Saturday, January 29, 2005

Maybe love is never appropriate?

I wonder sometimes about the idea of love. Most especially lately about the idea of falling in love with someone....inappropriate. (how I hate that word, even at the best of times I always feel like there's a sneer in that word)

It's been awhile since I've had a "special someone" in my life. And I have to say - the last person I loved, and was loved by, was beyond inappropriate. That relationship was ill-advised at the best of times and suicidal at the worst... but that's not what I'm thinking about now.

These days I crush easily; almost never pursue any of it and then, eventually through time or familiarity or new girlfriends, the crush dies. I don't really "put myself out there" very much. My deepest feelings these days are reserved for those friends who have become like family: daily fixtures who I adore and would hate to lose but who I would never think to think of "in that way" - because it would be inappropriate.
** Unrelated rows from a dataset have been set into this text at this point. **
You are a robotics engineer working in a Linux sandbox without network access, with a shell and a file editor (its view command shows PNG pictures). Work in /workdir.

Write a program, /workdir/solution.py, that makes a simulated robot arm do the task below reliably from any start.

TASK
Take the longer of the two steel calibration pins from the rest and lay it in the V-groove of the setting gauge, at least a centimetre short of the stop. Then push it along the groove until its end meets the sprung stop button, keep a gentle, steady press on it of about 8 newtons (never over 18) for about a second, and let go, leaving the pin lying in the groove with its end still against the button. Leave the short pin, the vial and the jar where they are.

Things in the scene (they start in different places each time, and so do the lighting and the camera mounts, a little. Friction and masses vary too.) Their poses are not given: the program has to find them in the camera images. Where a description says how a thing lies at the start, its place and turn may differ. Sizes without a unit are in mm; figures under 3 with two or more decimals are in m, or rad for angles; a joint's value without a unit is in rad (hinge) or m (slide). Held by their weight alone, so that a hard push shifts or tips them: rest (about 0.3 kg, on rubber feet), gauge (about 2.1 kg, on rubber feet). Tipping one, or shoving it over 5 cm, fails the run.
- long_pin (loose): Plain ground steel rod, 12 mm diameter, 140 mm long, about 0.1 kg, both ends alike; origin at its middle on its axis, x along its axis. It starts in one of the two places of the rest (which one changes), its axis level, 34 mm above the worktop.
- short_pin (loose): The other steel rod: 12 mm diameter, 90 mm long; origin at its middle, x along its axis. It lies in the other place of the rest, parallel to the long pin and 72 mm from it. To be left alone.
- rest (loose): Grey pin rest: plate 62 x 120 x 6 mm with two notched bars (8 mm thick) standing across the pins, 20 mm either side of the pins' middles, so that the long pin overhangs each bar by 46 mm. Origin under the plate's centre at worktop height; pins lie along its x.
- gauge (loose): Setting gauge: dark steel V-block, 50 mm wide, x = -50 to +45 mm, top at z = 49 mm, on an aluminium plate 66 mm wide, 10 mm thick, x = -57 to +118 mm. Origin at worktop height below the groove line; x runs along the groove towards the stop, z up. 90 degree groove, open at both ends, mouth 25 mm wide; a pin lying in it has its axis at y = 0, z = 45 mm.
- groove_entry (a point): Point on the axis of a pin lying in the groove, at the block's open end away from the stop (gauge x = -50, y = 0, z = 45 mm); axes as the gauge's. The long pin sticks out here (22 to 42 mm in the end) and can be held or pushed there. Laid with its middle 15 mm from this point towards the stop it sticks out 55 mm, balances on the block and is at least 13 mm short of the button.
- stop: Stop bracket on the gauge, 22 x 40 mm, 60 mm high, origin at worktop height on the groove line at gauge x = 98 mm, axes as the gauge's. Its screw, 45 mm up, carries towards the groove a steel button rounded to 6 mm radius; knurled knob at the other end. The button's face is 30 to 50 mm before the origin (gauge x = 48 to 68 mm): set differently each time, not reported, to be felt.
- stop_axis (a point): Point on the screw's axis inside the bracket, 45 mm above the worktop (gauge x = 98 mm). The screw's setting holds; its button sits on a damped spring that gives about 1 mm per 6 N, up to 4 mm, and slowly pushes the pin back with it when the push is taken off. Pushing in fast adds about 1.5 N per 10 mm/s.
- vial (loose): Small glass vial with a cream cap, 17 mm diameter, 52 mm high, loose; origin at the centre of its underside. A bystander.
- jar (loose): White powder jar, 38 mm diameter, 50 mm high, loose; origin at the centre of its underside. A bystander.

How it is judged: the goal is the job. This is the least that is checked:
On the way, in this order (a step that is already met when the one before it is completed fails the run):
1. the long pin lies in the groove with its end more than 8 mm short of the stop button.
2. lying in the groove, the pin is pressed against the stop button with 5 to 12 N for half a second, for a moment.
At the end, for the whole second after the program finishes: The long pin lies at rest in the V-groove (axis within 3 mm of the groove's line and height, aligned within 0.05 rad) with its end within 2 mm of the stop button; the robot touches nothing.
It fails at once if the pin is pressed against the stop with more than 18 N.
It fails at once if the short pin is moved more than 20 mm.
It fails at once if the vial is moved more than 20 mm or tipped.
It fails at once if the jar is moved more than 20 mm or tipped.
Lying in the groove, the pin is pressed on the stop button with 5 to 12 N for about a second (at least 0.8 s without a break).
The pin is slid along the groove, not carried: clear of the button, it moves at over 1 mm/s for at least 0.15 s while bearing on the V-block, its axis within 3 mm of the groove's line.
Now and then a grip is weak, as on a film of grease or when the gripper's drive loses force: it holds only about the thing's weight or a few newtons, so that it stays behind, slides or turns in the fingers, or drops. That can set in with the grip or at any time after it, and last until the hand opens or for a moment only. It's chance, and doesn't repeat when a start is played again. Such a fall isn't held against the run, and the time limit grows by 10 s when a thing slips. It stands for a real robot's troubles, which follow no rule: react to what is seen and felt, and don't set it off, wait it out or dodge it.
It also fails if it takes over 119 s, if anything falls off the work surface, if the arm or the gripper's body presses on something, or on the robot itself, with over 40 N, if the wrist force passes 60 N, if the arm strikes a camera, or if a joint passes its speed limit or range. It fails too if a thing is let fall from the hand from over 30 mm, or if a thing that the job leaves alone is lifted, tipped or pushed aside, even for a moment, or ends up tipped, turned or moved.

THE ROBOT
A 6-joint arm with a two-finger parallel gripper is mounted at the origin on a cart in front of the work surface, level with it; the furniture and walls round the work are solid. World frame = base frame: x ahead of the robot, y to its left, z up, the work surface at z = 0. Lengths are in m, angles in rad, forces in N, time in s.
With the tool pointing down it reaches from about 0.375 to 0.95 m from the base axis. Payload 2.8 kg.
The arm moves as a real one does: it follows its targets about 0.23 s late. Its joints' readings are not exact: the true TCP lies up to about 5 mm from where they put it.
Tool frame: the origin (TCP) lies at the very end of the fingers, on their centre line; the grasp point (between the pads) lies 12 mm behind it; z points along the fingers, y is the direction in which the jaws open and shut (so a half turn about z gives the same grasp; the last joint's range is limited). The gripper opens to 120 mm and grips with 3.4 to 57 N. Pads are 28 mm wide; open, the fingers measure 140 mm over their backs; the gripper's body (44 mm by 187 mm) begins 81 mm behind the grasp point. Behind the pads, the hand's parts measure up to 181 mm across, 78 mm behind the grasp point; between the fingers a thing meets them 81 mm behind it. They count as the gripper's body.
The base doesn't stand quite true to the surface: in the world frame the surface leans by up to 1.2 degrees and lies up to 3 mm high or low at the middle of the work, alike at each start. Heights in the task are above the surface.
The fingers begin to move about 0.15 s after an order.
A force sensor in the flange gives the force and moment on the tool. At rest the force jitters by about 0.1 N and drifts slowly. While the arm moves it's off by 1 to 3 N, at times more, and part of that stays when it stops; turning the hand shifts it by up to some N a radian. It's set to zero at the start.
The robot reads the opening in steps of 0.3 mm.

"You can't help who you fall in love with."

I used to believe this absolutely. That love was beyond your control - you love who you love and sometimes that's not very healthy and sometimes it works out beautifully. I'm not sure how I feel now. If you don't acknowledge a feeling, if you repress it and don't allow it to grow - does that mean you are preventing yourself from falling...? I wonder about people who fall in love with someone who is married, someone too old, or too young for them... someone "inappropriate". Could they help it? Did they want to? Do those people just throw caution to the wind and say "I love this person" and chase that dream to it's conclusion?

I think the words appropriate/inappropriate are far too intellectual to apply to my idea of love... I think I'm trying to follow that example and intellectualize something that is much more instinct, pheremones, illogical feelings... so many things that are not intellectual.

It's just been on my mind.

Because I am almost never "appropriate".